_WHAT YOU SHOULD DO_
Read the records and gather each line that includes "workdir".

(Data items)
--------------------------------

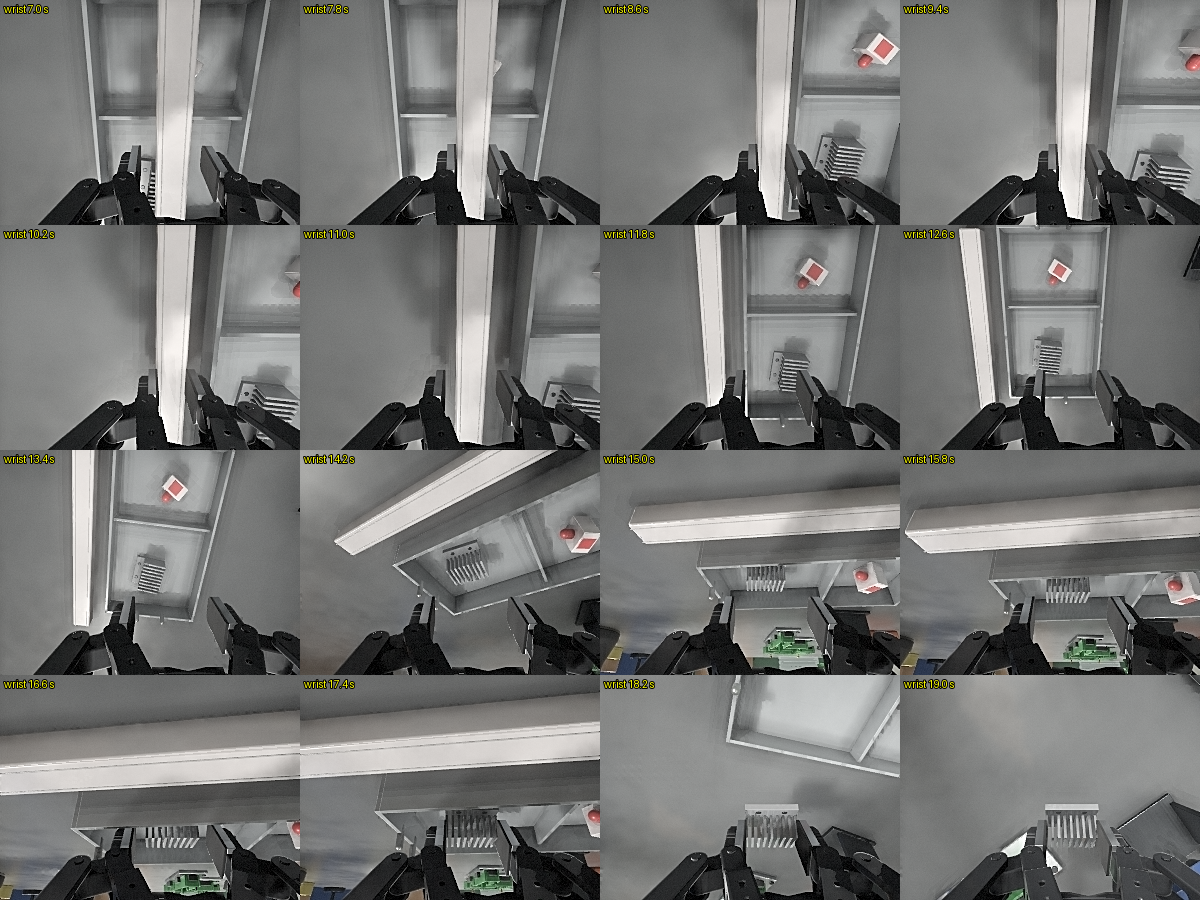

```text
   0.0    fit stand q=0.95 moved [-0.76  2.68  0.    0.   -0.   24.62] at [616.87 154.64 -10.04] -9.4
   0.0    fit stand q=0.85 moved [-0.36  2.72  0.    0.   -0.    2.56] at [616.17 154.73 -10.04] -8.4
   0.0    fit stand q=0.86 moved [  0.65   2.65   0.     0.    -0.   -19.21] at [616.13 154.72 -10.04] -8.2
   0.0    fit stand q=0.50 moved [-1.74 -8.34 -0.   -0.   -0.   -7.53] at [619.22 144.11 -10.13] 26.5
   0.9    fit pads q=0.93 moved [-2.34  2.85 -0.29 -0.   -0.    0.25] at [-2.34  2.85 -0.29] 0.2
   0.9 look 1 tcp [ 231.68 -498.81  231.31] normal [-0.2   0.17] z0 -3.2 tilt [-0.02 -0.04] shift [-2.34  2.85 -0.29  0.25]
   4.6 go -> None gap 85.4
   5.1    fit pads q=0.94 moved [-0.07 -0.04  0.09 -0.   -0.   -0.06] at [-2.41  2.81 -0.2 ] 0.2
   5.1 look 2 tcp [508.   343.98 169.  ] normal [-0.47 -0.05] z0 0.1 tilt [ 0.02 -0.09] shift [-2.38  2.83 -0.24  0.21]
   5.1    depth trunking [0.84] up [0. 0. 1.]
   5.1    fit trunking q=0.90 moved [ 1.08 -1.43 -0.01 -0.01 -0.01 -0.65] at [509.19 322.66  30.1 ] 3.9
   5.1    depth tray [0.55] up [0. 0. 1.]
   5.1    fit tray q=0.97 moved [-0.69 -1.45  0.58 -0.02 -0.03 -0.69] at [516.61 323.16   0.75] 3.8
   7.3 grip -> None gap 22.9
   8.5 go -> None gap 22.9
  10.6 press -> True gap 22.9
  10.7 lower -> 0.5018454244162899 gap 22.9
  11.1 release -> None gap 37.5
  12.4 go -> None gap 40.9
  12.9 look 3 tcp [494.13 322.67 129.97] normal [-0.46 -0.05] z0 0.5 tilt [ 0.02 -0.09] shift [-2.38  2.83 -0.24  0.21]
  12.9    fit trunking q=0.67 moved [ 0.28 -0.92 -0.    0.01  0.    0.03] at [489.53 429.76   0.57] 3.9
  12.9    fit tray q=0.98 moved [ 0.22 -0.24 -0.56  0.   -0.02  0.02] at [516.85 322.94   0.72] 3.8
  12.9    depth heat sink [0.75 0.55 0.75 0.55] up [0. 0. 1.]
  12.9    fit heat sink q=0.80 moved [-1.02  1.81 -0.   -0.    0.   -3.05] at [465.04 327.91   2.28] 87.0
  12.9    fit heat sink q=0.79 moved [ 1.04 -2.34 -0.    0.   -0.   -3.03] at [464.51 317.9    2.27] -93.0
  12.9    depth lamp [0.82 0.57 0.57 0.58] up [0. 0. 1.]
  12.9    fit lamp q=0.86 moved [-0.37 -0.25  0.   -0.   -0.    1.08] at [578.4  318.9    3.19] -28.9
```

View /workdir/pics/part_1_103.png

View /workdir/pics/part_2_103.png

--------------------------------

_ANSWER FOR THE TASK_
View /workdir/pics/part_1_103.png
View /workdir/pics/part_2_103.png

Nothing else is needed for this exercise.